Snow-capped cedars swaying against an icy sky. Landscapes swallowed in white. Figures welling up from dense fog. Dead men, their faces and limbs protruding from the sandy beach where they've been washed ashore. Snow Falling on Cedars, the contemplative film that Scott Hicks, the director of Shine, has made from the popular David Guterson novel, comes closest to being the most black-and-white color movie in years, alternating from driftwood grays to the dark, dark browns of oil lantern smoke.

Scene from Snow Falling on Cedars

The images (photographed by Robert Richardson, who worked on several of Oliver Stone's films) are often gorgeous, though, and some of the acting is superb.  Among the noteworthy:  Richard Jenkins' tentative portrayal of a sheriff who lacks a sense of authority, trying to keep the peace while not making a disturbance or creating a mess. James Cromwell, as a courtroom judge, who makes himself known using very few words yet turns out to be immensely compassionate and sensible. Max von Sydow as a defense attorney, his face tired beyond comprehension, the skin sagging, puffy yet also looking like damp tissue paper that would disintegrate with one touch, yet still able to marshall his resources one more time since, being old and frail, he has become more intimate with matters involving death.

Hicks has chosen -- rather daringly, for a commercial film -- to make a film that is both a puzzle picture and a memory piece, with the characters' recollections weaving in and out of the narrative as the camera settles on each of them in turn. Only gradually do we learn all the story details. We know we are in a courtroom, at the trial of a Japanese-American (Rick Yune) accused of murdering a local fisherman, and that the action is set in the Forties, sometime after the bombing of Pearl Harbor. From the courtroom balcony, a young journalist (Ethan Hawke) takes notes on the proceedings while exchanging looks with the accused man's wife (Youki Kudoh, who, with her great, dark glassy eyes, stares right back at him, quivering). The journalist also comes across some evidence that could prove crucial to the trial, but he hesitates in bringing it forward. Why? We know that these two were in love with each other, and that circumstances tore them apart, but there seems to be something more of a reason than just simple jealousy. The truth is, eventually, revealed at the end of a rather stunning -- and actually rather crafty -- montage sequence that occurs about an hour and a half into the film.

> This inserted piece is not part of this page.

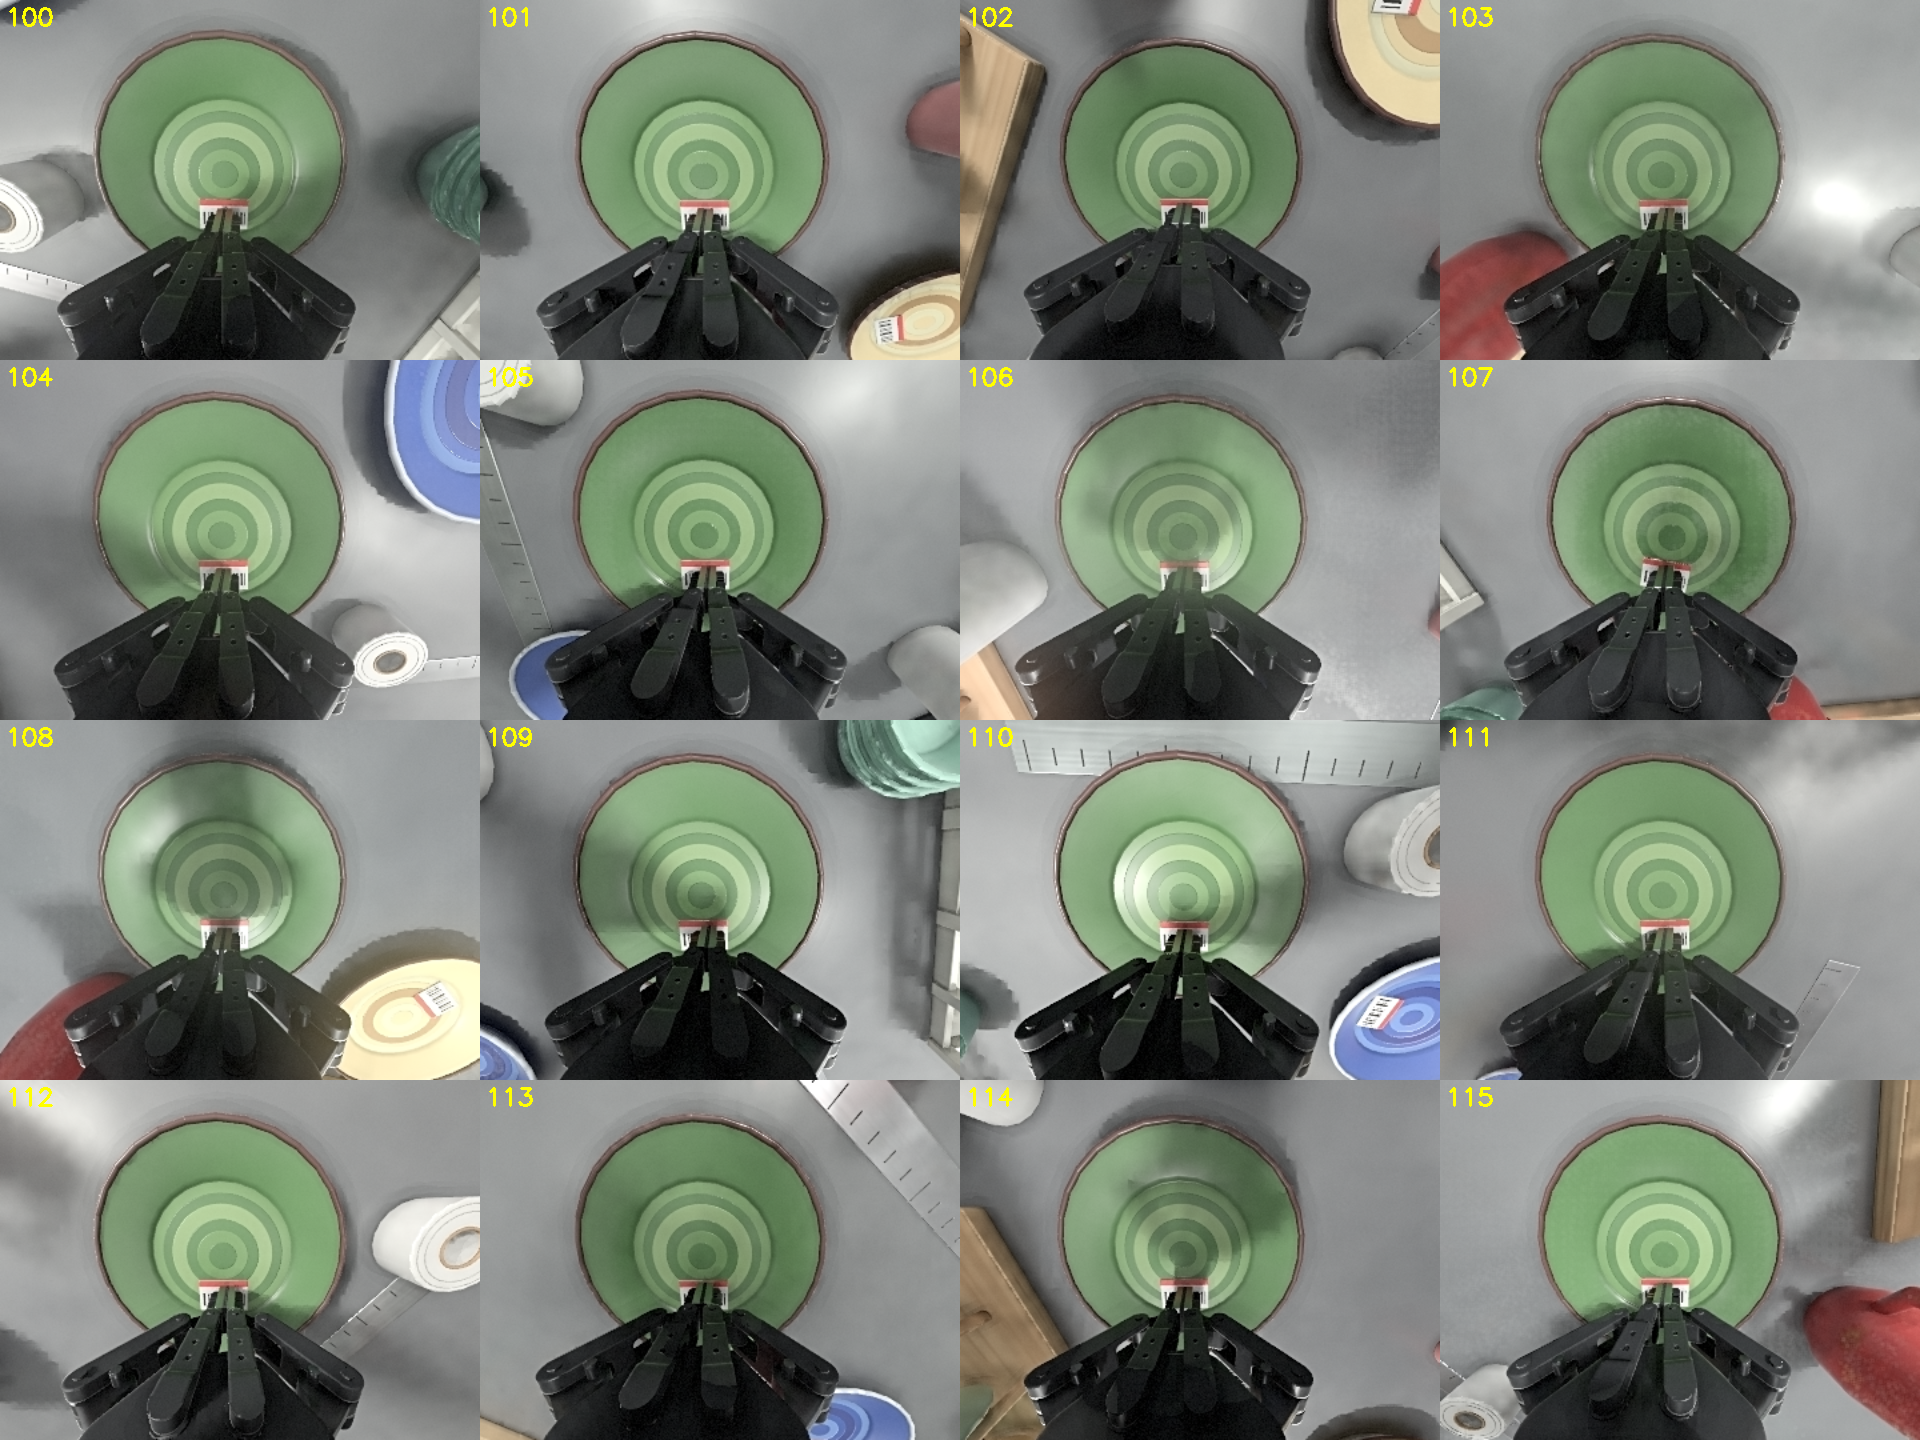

Although there is a long, wordless sequence showing the rounding-up and relocation of the community's Japanese-American citizens to the Manzanar interment camp in California, Hicks appears more interested in the romantic conflicts in the story than in the racial situations that are actually at the heart of it. We never find out with any certainty whether the citizens who were forcefully removed, and who then returned to the town, are ever accepted back into the community to any degree. In any event, it doesn't change our reactions to the characters. The filmmakers have worked hard to make every frame of the film count for something, to add some new detail or some new layer of meaning to what has gone before, but there's a suspended, dangling feeling to the proceedings, and the film never really establishes a point-of-view. The picture as a whole feels slightly removed -- beautiful, muffled, but distant.

Ethan Hawke has never seemed like an actor who wanted to bare his soul to the audience. He has a broad-shouldered, more mature presence, here, than in previous films, and his sleek, handsome features are ruffled in a studious fashion by emotional undercurrents. But there is one moment, at a crucial point in the story, where his character suddenly expresses himself with such precise vehemence that it makes you wince. It's enough to make you think that Ethan Hawke just might make the transition into becoming an adult actor -- yet.